Dan Cheesman didn’t intend to start a general industrial and business supply company in 1982.
He created a rag business to occupy a well-defined niche, providing factories, garages, painters and others with the particular disposable cloth wipes they needed.
That worked, and lots of businesses liked Cheesman’s products and reliable service — but sometimes they asked if he could get them one more thing.
“When somebody asks for something, we don’t like to say no,” said Cheesman, 67, of Bridgeton. “We go out and find it for them.”
For decades, his customers kept asking and he kept saying yes, turning DMC Supplies into a provider of work clothes, janitorial supplies, absorbents, and much more. And rags.
Rags still account for more than 25 percent of business at Bridgeton-based DMC Supplies, but there, too, the products have diversified.
Most are knit cotton, not unlike that found in a T-shirt, Cheesman said. The company sells a large variety of those in various colors and weights.
But some customers need a very particular rag.
“For one customer, we start off with a certain yarn and have it knitted, and then we send it out to be bleached and cut,” he said.
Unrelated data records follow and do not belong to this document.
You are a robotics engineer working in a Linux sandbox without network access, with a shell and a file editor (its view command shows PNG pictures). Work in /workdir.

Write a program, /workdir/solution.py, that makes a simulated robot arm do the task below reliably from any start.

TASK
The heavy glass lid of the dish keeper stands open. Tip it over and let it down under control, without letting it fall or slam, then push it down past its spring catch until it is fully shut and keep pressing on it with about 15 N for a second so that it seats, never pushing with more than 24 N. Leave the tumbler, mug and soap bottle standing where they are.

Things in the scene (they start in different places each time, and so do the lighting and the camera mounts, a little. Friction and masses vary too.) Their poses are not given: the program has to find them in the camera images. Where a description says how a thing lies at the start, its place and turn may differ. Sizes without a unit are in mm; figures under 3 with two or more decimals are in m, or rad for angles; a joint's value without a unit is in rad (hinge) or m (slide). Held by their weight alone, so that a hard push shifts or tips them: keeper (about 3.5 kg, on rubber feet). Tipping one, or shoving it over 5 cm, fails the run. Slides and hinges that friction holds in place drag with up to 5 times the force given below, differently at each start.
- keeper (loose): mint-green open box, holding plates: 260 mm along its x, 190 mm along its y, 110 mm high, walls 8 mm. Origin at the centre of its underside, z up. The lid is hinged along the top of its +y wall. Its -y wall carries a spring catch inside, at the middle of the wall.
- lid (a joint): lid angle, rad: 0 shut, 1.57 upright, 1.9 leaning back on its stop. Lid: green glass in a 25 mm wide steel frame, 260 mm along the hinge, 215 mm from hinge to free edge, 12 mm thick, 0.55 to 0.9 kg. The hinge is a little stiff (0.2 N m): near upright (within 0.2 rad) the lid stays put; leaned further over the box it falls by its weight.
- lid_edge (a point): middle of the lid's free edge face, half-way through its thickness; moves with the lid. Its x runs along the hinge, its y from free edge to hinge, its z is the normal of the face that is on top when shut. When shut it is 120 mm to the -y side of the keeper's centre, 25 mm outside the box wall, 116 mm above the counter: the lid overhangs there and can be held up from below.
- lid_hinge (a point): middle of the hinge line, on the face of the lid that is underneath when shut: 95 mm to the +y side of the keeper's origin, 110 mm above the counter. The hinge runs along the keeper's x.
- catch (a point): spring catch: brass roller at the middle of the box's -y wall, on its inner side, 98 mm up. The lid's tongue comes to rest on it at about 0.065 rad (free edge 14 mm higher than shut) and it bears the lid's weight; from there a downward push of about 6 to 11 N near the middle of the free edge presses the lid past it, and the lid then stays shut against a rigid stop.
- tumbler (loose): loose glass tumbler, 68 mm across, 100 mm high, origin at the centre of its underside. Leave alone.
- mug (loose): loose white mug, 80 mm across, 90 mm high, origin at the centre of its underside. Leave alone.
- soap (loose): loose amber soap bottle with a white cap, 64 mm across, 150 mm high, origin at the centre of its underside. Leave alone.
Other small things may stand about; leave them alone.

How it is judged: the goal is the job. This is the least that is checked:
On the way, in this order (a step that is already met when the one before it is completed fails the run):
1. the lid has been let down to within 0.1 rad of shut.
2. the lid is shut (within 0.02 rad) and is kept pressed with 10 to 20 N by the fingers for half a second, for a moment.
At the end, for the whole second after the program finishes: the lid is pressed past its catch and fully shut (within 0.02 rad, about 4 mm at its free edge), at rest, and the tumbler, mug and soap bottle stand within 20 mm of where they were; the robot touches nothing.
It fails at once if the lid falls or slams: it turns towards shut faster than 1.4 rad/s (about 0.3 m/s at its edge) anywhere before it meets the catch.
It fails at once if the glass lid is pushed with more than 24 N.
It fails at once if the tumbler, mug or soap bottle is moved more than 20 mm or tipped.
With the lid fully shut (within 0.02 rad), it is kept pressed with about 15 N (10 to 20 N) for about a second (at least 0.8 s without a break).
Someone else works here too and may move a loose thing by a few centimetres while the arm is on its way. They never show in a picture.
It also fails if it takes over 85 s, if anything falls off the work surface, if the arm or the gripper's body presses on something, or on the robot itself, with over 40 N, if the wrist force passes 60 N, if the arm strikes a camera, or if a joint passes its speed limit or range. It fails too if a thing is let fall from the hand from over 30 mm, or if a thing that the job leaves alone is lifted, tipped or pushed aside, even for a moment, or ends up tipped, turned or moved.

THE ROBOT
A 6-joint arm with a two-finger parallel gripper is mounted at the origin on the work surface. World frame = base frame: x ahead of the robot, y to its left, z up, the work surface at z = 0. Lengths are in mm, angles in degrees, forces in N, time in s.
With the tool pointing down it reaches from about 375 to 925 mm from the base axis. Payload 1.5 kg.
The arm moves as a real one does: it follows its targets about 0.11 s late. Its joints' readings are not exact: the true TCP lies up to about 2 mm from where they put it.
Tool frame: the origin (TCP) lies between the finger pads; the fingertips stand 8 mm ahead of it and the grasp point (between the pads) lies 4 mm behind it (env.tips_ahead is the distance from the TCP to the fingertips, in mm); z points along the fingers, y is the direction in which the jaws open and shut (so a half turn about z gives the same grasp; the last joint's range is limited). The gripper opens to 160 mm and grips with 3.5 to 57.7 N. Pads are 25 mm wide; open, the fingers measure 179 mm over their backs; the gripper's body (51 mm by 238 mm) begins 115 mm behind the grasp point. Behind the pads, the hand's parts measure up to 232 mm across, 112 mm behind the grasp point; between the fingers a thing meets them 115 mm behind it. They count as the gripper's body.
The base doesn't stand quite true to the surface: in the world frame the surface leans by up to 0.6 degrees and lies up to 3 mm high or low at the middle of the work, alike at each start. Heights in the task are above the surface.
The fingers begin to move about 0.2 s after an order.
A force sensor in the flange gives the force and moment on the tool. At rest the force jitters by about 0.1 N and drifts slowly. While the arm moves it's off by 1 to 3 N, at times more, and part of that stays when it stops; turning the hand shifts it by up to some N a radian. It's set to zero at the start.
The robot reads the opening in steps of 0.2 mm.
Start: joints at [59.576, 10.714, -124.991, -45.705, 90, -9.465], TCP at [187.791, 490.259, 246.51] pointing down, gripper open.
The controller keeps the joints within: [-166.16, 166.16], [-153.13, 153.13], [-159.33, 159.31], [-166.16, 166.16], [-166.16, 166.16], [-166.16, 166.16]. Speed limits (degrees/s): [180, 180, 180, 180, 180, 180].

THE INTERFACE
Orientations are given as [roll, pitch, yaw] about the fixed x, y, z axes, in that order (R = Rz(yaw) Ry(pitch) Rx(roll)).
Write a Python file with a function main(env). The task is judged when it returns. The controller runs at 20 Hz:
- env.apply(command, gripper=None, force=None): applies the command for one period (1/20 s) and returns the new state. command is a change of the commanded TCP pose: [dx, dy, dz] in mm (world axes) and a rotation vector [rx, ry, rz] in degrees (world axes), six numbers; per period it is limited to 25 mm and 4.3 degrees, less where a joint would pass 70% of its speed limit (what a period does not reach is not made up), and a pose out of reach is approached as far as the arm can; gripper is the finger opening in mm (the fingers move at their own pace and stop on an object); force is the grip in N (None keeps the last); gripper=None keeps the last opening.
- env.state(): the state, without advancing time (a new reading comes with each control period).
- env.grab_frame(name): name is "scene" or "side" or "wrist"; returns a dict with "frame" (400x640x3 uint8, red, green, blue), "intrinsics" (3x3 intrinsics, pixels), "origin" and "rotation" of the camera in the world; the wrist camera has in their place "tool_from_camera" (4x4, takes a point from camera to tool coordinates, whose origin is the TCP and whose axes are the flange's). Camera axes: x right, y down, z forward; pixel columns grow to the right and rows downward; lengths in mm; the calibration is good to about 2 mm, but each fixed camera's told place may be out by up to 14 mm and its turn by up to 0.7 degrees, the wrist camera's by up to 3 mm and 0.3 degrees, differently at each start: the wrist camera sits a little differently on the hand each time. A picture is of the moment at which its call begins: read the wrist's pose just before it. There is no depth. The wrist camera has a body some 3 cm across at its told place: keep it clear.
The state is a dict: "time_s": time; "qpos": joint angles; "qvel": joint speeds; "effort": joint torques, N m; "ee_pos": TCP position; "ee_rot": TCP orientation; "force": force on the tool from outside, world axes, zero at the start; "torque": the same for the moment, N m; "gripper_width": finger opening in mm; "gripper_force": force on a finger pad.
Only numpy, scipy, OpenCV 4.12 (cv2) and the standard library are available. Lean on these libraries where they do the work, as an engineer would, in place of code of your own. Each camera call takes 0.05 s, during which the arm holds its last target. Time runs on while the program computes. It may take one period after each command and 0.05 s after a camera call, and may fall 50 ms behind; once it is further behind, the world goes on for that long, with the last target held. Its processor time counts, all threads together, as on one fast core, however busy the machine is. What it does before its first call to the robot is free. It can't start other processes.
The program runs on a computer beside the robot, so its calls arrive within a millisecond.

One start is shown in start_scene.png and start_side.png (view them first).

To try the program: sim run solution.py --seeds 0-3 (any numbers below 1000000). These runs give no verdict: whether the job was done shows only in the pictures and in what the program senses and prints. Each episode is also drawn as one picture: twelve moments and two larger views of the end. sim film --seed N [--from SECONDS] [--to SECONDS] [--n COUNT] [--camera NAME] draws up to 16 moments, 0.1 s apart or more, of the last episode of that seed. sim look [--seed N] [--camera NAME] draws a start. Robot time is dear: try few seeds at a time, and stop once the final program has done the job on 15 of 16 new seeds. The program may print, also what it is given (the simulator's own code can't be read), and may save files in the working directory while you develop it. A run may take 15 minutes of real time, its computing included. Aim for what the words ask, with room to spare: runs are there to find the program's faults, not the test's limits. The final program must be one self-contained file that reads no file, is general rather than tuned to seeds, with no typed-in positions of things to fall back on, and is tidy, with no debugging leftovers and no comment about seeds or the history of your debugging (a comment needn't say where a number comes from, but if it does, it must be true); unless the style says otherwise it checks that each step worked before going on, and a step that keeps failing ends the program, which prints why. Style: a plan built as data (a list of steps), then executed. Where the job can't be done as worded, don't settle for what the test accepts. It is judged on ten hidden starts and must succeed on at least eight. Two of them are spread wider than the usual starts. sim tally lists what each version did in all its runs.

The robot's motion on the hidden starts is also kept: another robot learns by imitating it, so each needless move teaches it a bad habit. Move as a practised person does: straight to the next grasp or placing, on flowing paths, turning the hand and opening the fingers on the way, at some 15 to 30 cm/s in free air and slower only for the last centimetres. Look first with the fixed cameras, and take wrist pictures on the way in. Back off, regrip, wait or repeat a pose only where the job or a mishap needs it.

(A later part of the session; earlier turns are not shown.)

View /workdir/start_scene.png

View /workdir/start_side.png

Much of DMC’s rag bleaching and cutting is done in North Carolina, but some is done right at its Bridgeton office/warehouse facility.
Some industrial work that involves helicopters or jets, or even painting, is so exacting that customers double check each batch of rags before putting them into use, he said. “If it fails their testing, we take it back and remedy it.”
Most rags, though, are used to wipe down machinery, counters, whatever. DMC buys standard rag stock 44,000 pounds at a time.
A much requested — and therefore next biggest — part of the business is what you might call the rags people wear: work clothes, coveralls, gloves and such.
Cheesman said in his 30 years he’s seen gloves become mandatory in many industries and settings.
“Everybody is protecting their hands today, whether in medical offices, factories, schools, anybody handling anything,” he said. “Even farm workers, when they’re picking your crops, are required to wear gloves now, even if it’s 100 degrees out.”
DMC keeps about 30 varieties of gloves in stock, and offers about 100 kinds to its customers.
Then there are janitorial supplies — soaps, detergents, brooms, brushes, toilet paper, bags and more.
Cheesman has advice for purchasers of some of these items in bulk: Don’t be fooled by piece counts, as government often is.
In toilet paper, for instance, the extremely wide quality range makes sheet counts meaningless. “Toilet paper is like the meat market. It’s really sold by the pound,” he said.
But state government purchasers look only for the cheapest price per sheet, so they wind up buying the thinnest, smallest paper, he said. The same goes for trash bags, where they’ll buy 1.2 mil thick bags instead of the 1.6 mil that’s specified.
“That’s why we do very little public bidding. Sometimes you’re blown away because somebody accepts less than the specification,” he said.
DMC’s diversified inventory has given it a degree of stability through the downturn, he said.
That’s also true of the state’s other direct sellers to businesses of miscellaneous supplies, which numbered 160 in 2006 and were at 152 in 2011. Employment actually increased, from 2,302 to 2,535 in 2011, federal Bureau of Labor Statistics data shows.
“I’ve never had to lay anyone off in the past 15 years, but no doubt it’s getting harder,” Cheesman said.
His response has been to branch out some more, into specialty clothing and gloves for the fishing industry, and more supplies for first responders.
He’s also getting involved in sales again himself, something he always loved to do.
“I come from the old school. You go down the road with samples in your car and hopefully somebody’s gracious enough to respond to you,” he said.